Sunday, February 21, 2016

On, You Huskies! Balto of the Blue Dawn (Magic Tree House #54 by Mary Pope Osborne

"It's going to be all right, Oki," Nurse Morgan said.

"Don't worry," said a man in a white coat. "I promise you, everyone is working night and day to fight this epidemic."

"Dr. Welch, my sister and mother need the medicine now, or they will die!" said Oki. "Even in a blizzard, I know Gunnar Kaasen can keep running."

"That's it!" Annie whispered to Jack.

"What?" Jack said.

"Our mission! Help save the lives of these sick people!" Annie said. "That's why Merlin sent us here!"

It's warm summertime back in Frog Creek, but when Annie and Jack spot the Magic Tree House in the woods, their magical friend Teddy tells them they must hurry back to snowy Alaska in 1925 and, remaining incognito, make sure that serum arrives from Anchorage to Nome to stop the epidemic of diphtheria there. Teddy gives Jack a box with magical gold dust that will give them great skill with dog teams, but then he does something new:

"One more thing," said Teddy. "Merlin wants those you help to be the heroes. He does not wish his magic to be part of their story."

Teddy handed Annie a shimmering blue box. "It holds a bit of stardust. If you toss the stardust into the air, any memory of your visit will instantly be erased."

Jack and Annie climb down from the tree house just outside the Alaskan village of Nome in the midst of an oncoming blizzard.

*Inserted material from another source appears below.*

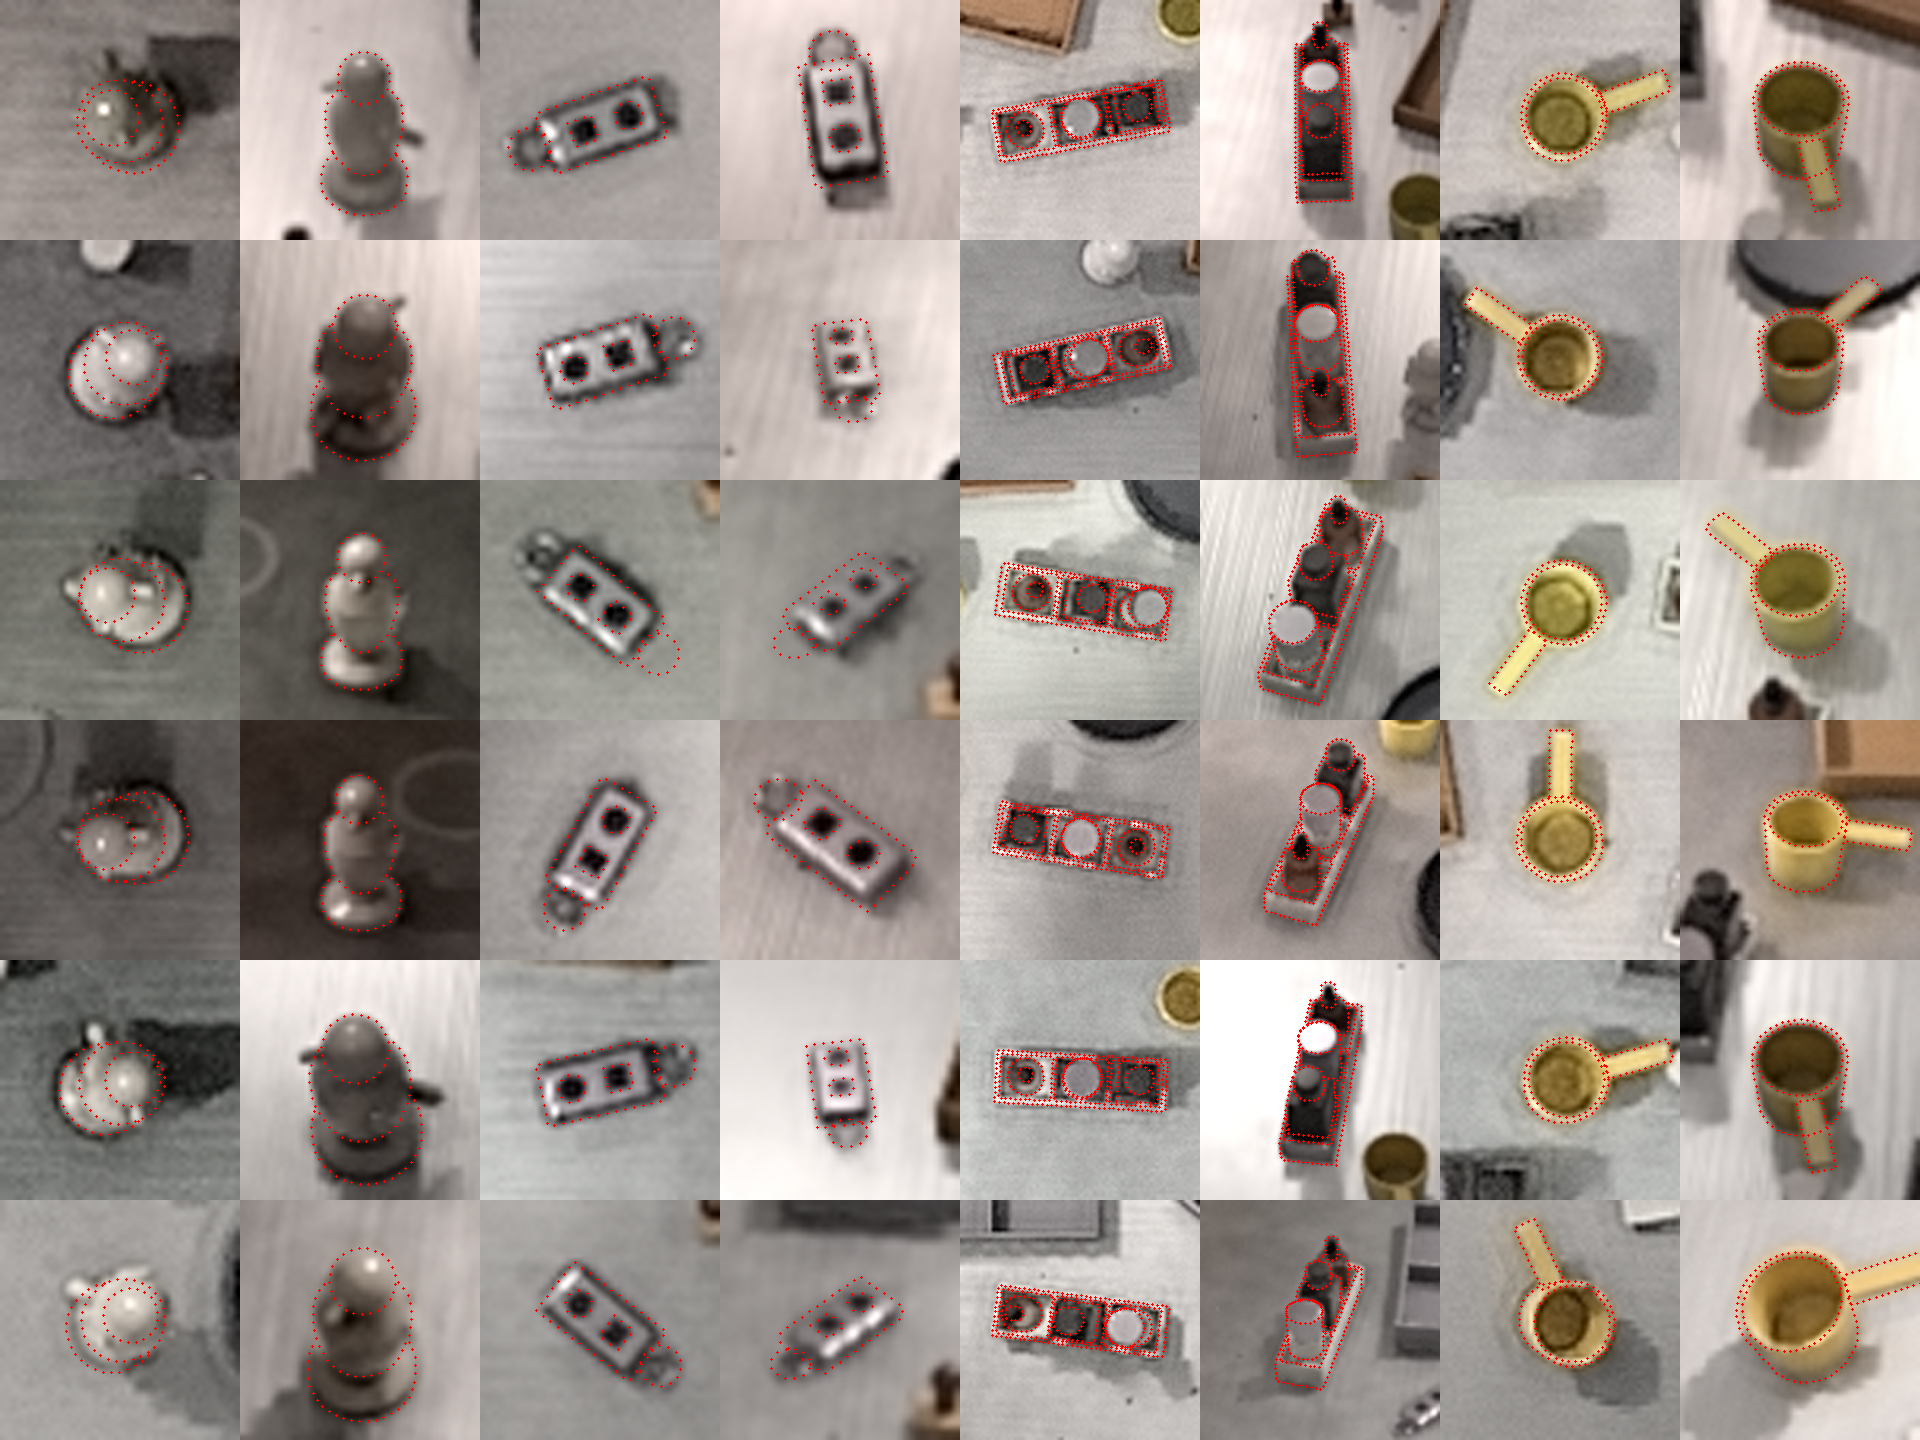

Oki offers them his uncle's sled and dogs to try to find the Klaasen's dog team and help them make it to Nome, and using the gold dust from the box to grant them expert powers, Jack and Annie take turns mushing along the trail. The storm closes in, and when Jack's boots break through the ice, they have to make a stop at a way station for dry socks and a warm up. With less than eight hours of their magic left to find Klaasen's team and return to Nome, they push on desperately down the trail. At last they find his sled overturned and his dogs' tug lines tangled. But there is another, even worse, problem.

"The package is missing!" Gunnar yelled. "It was tied to the sled. This is a catastrophe!"

Annie released Balto. "Find the medicine! Find it now," Annie yelled to the big lead dog.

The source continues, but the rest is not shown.